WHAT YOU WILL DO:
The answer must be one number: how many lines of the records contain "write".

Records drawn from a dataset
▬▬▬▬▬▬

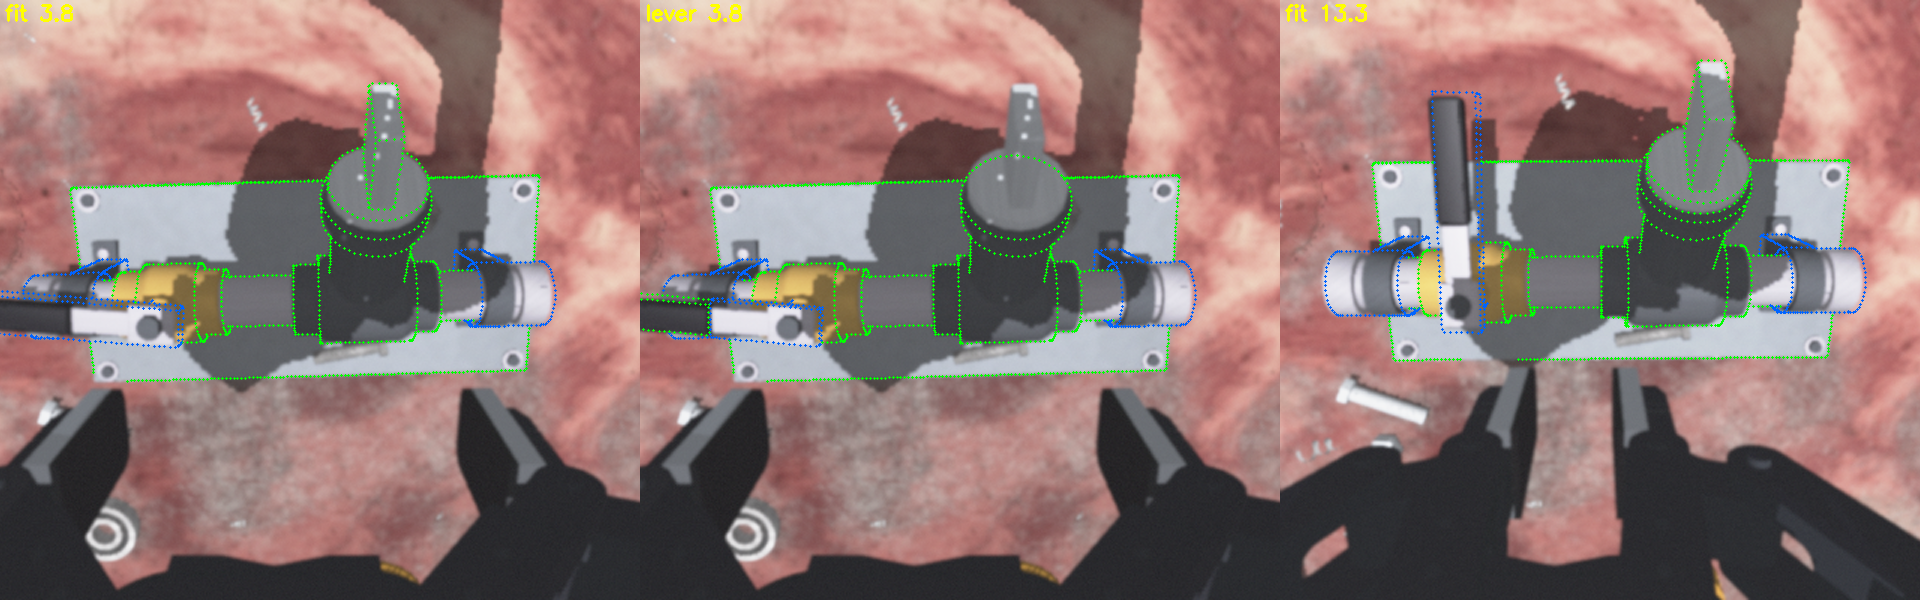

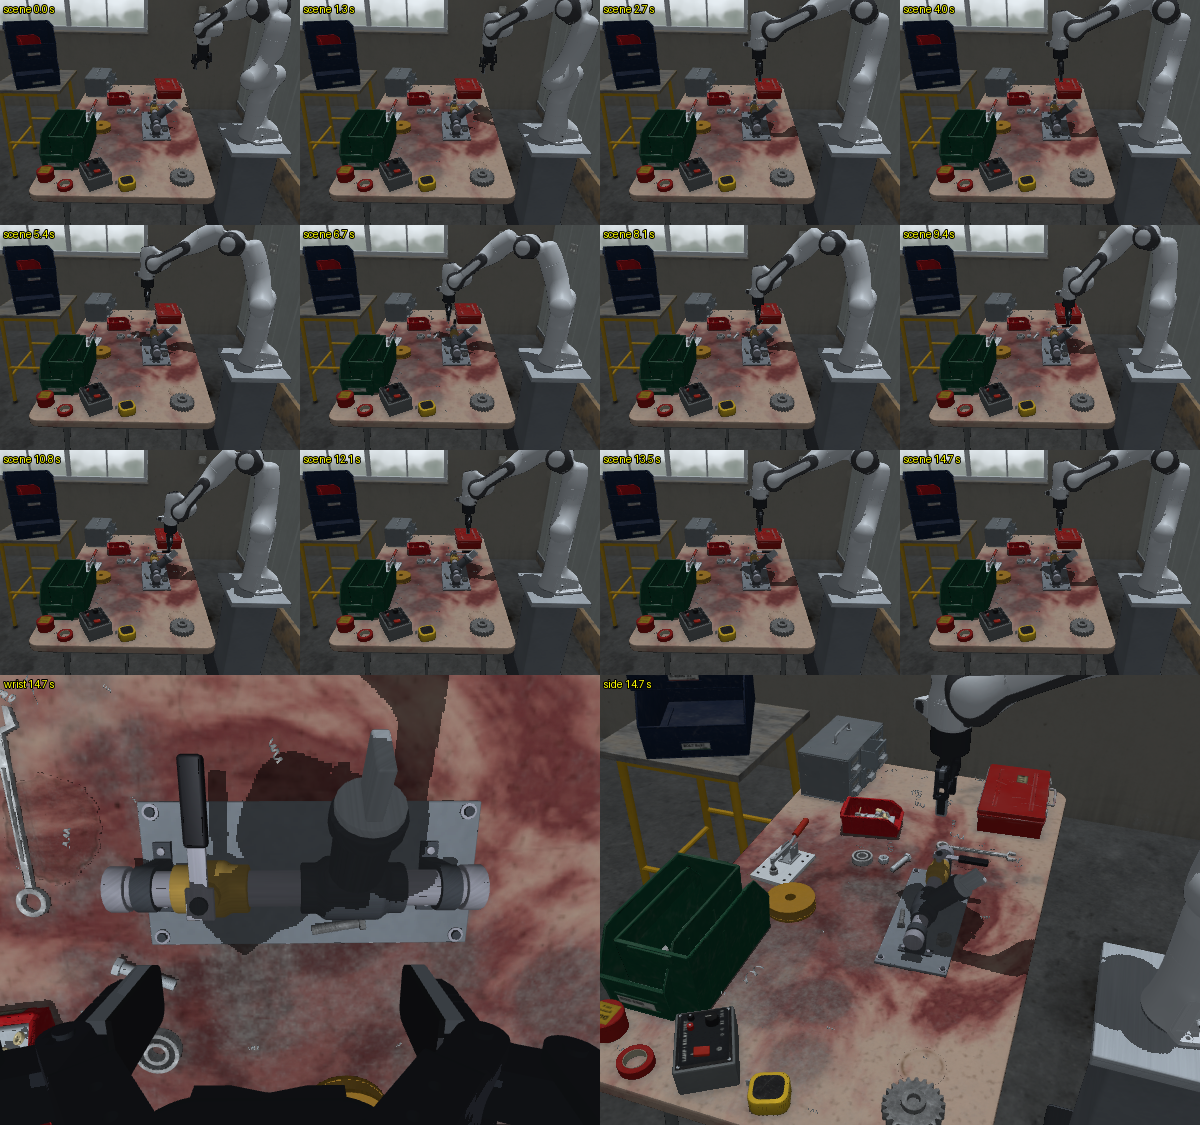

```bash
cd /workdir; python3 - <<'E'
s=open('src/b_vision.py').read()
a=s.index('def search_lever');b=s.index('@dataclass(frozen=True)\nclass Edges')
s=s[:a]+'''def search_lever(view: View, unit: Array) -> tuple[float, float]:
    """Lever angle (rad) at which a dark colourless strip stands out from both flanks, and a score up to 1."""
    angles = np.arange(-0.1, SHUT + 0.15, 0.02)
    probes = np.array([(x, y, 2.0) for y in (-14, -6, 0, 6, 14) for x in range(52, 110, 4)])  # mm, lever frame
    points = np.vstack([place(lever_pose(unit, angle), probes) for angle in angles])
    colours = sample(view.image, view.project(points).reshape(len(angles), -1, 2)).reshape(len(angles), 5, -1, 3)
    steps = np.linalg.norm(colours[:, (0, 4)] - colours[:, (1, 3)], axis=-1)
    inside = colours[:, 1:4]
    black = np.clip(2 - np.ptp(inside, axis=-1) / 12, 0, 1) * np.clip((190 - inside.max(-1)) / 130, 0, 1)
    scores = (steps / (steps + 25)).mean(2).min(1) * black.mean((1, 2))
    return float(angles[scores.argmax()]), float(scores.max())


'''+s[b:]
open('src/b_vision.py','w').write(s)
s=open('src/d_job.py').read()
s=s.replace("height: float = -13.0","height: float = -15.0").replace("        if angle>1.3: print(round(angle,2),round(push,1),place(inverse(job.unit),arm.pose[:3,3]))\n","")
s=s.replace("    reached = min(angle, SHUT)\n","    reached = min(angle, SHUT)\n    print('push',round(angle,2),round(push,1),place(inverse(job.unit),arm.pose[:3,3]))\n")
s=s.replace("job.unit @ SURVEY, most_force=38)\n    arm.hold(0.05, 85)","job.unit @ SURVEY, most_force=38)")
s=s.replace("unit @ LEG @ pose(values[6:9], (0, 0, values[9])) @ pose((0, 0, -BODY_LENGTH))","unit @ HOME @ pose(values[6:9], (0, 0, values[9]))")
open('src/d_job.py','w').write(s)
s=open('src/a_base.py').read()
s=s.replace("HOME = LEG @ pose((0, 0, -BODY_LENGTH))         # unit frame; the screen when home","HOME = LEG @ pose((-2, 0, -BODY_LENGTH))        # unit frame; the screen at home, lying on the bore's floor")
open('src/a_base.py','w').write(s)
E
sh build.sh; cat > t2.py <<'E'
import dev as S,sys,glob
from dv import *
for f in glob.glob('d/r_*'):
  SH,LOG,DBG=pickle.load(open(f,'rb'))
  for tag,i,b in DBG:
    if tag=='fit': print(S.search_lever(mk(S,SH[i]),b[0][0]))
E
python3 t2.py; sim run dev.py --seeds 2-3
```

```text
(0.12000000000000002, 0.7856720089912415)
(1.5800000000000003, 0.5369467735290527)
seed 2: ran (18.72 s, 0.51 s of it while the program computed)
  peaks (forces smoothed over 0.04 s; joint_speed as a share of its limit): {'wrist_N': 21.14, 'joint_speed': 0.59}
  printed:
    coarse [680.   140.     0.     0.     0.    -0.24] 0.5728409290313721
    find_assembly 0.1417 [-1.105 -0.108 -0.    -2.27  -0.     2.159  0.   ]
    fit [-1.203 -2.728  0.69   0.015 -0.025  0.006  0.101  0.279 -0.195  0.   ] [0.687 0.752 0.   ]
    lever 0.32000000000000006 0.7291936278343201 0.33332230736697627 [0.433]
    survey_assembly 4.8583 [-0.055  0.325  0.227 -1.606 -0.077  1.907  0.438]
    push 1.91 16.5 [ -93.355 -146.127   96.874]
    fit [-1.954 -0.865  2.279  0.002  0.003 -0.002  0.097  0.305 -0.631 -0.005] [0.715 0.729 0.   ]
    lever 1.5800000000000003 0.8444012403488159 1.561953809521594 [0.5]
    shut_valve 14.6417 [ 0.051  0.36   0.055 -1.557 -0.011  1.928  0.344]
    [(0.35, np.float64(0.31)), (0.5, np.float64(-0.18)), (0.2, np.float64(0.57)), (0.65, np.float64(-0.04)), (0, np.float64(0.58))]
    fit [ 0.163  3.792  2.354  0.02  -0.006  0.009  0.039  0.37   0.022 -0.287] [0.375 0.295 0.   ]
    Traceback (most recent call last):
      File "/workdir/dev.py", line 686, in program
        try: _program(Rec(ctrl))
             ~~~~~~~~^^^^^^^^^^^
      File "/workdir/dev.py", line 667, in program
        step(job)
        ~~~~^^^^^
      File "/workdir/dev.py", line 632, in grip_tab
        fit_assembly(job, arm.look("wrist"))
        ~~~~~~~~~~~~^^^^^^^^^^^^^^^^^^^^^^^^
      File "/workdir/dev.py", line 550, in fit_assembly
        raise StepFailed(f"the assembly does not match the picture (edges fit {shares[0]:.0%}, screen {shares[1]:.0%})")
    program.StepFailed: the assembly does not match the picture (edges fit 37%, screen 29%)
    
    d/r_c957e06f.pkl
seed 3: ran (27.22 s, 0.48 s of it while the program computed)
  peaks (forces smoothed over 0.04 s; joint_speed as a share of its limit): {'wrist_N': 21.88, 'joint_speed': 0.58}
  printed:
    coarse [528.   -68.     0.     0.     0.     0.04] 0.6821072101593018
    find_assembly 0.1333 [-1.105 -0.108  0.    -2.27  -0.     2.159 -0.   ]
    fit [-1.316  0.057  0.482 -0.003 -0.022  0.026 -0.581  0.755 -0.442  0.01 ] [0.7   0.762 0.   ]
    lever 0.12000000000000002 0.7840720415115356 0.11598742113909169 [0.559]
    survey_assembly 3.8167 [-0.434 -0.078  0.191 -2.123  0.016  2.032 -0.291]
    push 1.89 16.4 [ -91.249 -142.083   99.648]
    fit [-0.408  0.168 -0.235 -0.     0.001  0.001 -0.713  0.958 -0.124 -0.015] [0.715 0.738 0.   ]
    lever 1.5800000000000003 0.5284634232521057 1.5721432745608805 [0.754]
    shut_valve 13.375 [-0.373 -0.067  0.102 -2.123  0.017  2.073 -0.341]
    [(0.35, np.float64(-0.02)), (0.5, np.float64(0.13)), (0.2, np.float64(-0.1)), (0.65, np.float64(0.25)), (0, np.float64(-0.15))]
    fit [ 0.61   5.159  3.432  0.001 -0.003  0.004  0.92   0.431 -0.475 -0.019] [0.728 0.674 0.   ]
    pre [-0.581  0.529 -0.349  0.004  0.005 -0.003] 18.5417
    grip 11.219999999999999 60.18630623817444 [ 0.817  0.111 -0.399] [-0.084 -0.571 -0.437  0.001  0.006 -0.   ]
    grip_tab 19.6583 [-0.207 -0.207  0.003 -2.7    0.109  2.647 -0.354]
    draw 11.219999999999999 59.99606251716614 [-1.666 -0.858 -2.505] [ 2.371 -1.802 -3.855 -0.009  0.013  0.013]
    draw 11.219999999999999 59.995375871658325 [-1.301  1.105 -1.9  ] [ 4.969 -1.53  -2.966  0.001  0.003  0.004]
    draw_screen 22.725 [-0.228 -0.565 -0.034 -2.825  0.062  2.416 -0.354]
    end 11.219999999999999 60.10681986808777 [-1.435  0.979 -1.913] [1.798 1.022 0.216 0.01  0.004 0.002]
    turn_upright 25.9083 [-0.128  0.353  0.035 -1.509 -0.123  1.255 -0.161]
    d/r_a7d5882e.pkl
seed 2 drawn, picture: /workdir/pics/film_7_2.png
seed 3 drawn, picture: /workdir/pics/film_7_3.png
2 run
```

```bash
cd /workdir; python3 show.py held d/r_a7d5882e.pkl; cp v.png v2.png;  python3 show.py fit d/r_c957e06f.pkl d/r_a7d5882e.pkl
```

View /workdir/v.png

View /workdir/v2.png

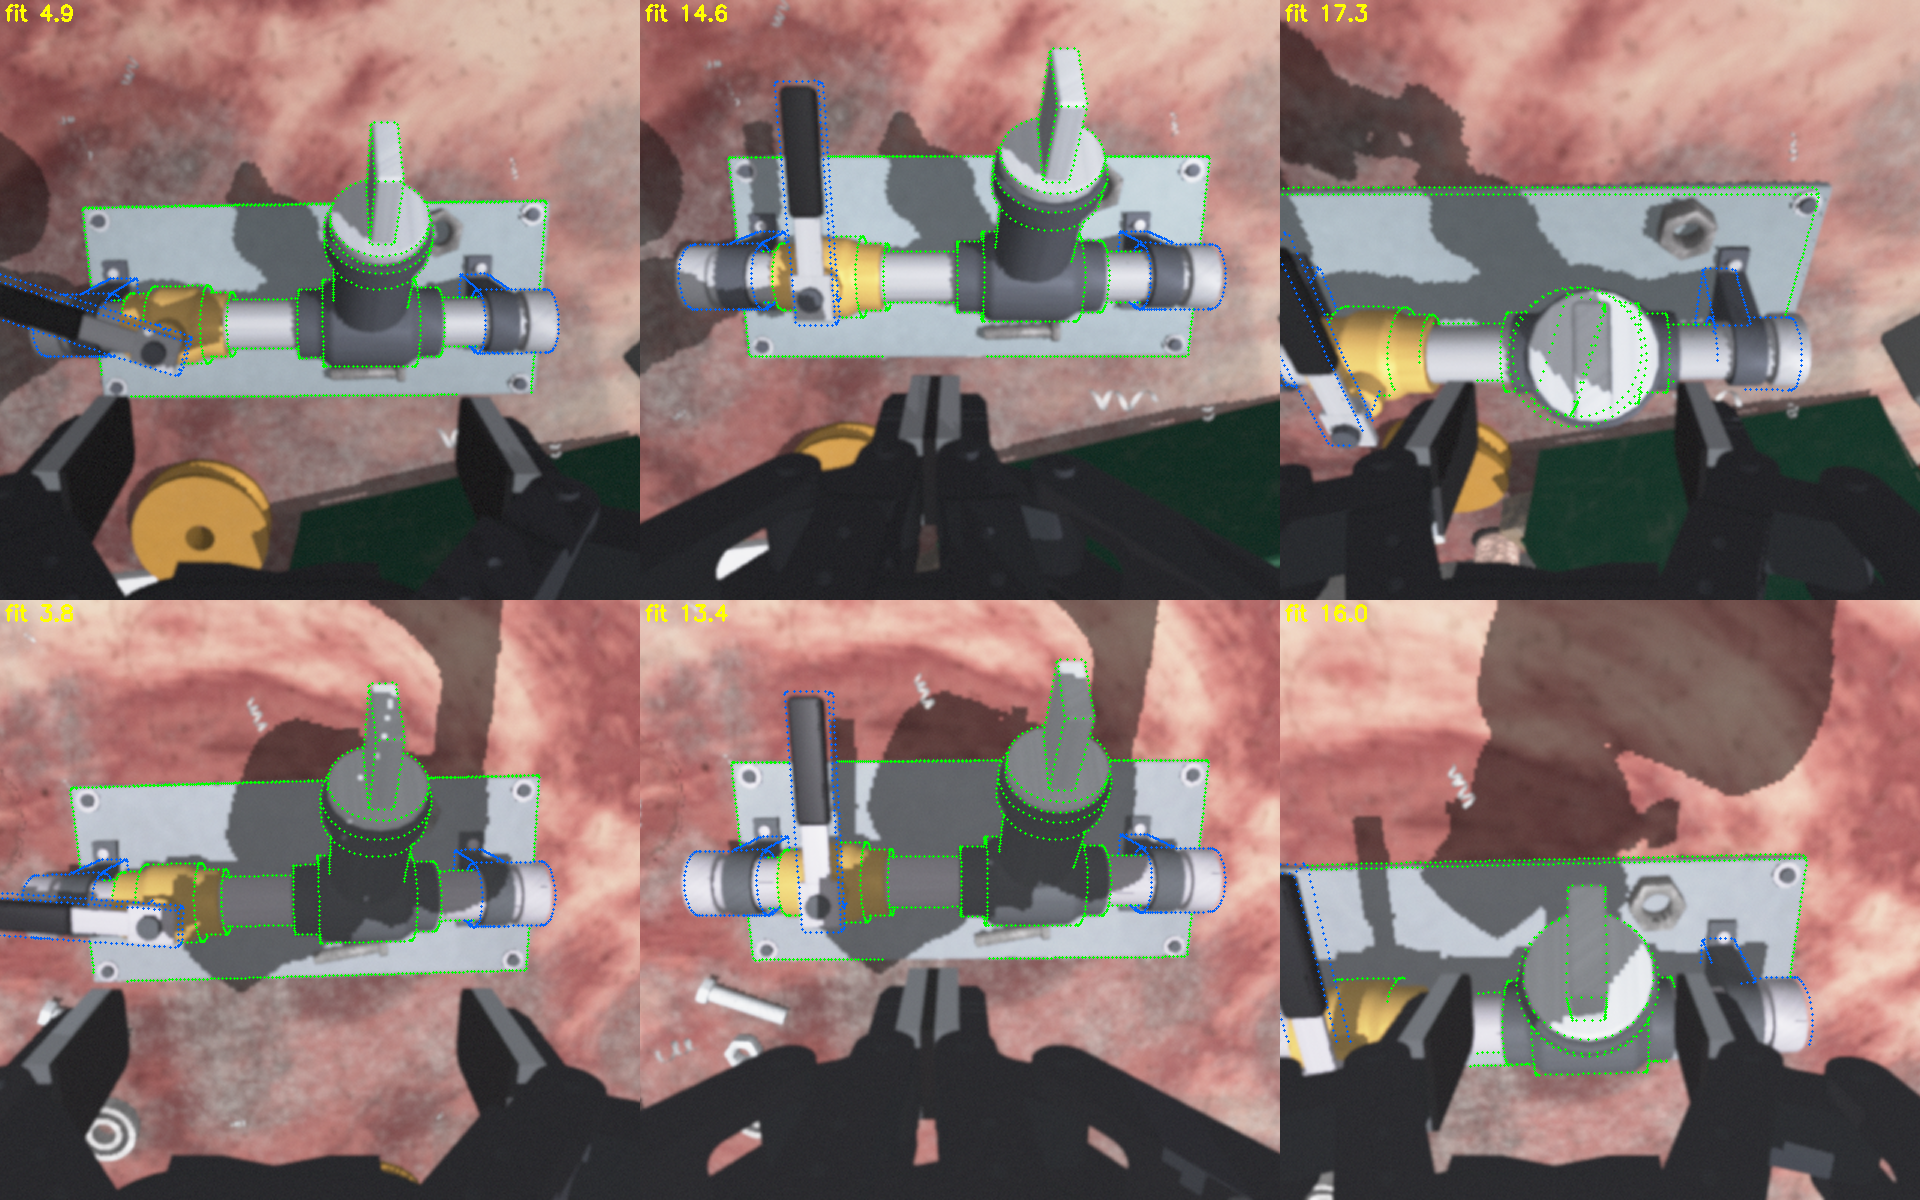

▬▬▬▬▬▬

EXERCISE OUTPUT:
3